Пока Пустомясов разбирал заявление в милицию, Иван Иванович напрягся до барабанной дроби в ушах, силясь вспомнить хоть что-нибудь из своего сценария. Но, увы, безрезультатно.
– Пролонгацию небось попросишь? – сделал оргвывод Пустомясов, покончив с заявлением.
– Я, наверное, заболел, – храбро предположил Иван Иванович. – Заболел и не помню…
– Чего не помнишь?
– Ничего не помню, – дрожащим голосом признался Иван Иванович. – Ни строчки… варианты на руках… буду искать… если найду… Может, хоть вы подскажете, Фаддей Федулович, о чем хоть эта… моя «Надежда»?
Вопрос Иваном Ивановичем был поставлен правильно. Ведь Пустомясов председательствовал на художественном совете. И даже если предварительно не читал сценария Распятина, то уж во время обсуждения должен был кое-что, хотя бы в общих чертах, уловить.
– Мы, – сказал Фаддей Федулович о себе во множественном числе, – мы твой сценарий должны утверждать или, понимаешь, того… отвергнуть. Ты, понимаешь, к нам подготовленный должен приходить, а ты… нехорошо.
Иван Иванович никогда бы не догадался, что в его признании о внезапной утрате памяти Пустомясову померещится какой-то неясный подвох, а уж когда Распятин прямо спросил, не помнит ли Фаддей Федулович его сценарий, то иначе как тайную проверку пустомясовского соответствия должности это истолковать в томатных мозгах было невозможно. И Фаддей Федулович начальственно поднажал на свой баритончик:
– Нехорошо, Распятин. Мы тебе доверяли, а ты, понимаешь… Сам писал и сам забыл. Как же это так, понимаешь, получается?

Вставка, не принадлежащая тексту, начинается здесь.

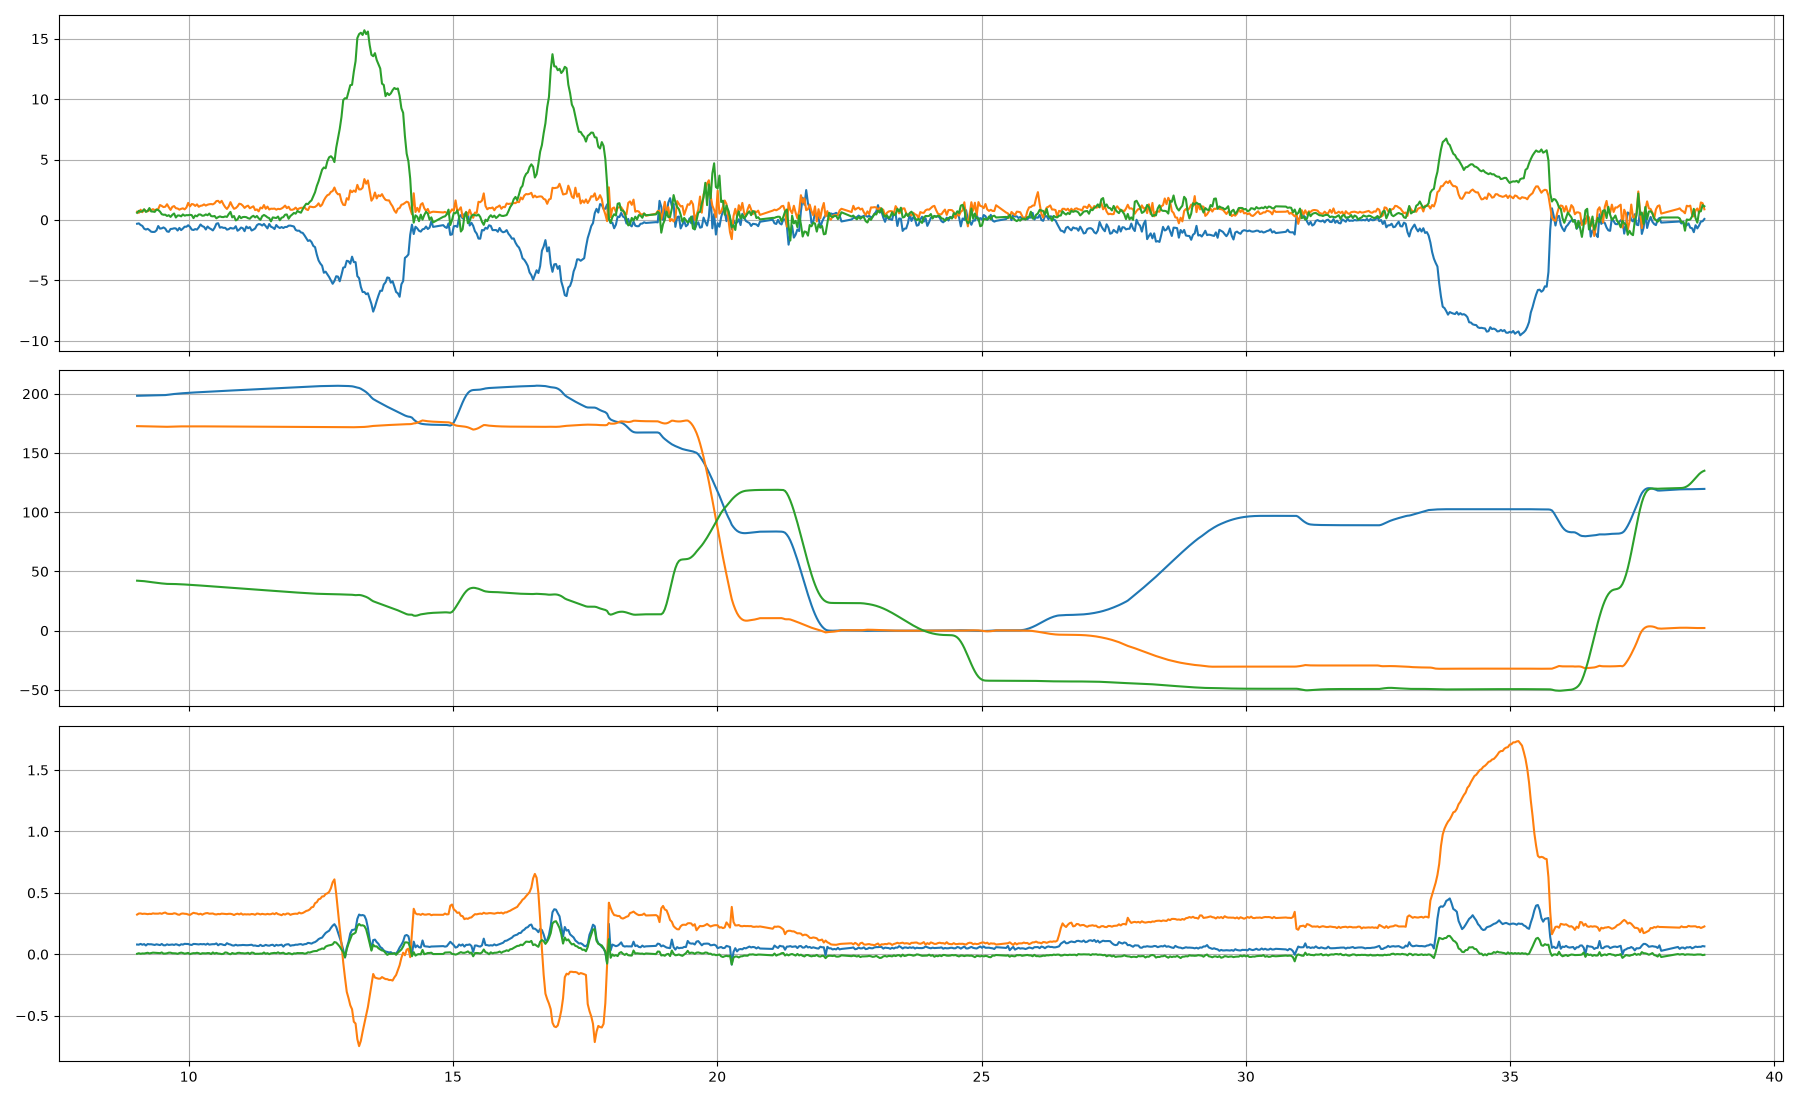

Тут лицо Ивана Ивановича приняло бессмысленное, почти идиотское выражение. То самое выражение, которое приобретает лицо русского человека вне зависимости от возраста, профессии и должности, если начальство вдруг спрашивает: куда пропало находившееся в ведении данного лица казенное имущество. А уж какое это имущество: киносценарий, моющиеся обои, тракторная гусеница, банка трески в томате, канцелярская скрепка – это решительно все равно. Потому что страна огромная, пространства необозримые, степи, горы, леса и моря, народу везде полно, и запропаститься бесследно может что угодно, где угодно и когда угодно.
Особое это выражение выскакивает на лице вопрошаемого, даже если его самого в пропаже не винят. Но после принятия такого выражения русский человек становится почему-то ни к чему более не способен, как врать, врать и врать. Да, талантлив наш народ в созидательных планах, и в образном вымысле, и в меткой, ядреной шутке, и в горькой исповеди. Но согласитесь: бездарны мы во вранье! И будь оно проклято, вранье наше, безумное, постыдное, унижающее нас с вами, родной мой читатель! Как начнет врать иной русский человек, так обязательно такое блюдо состряпает, какое не найдешь во всех меню всех наперечет народов. Намешает и того и сего, все перепутает, засахарит, посолит, наперчит, вываляет в черт знает какой трухе, черт знает чем нашпигует, с одного бока пережарит, с другого и подрумянить забудет, а кончит тем, что съест все сам, на ваших глазах, запивая нередко кровавыми слезами.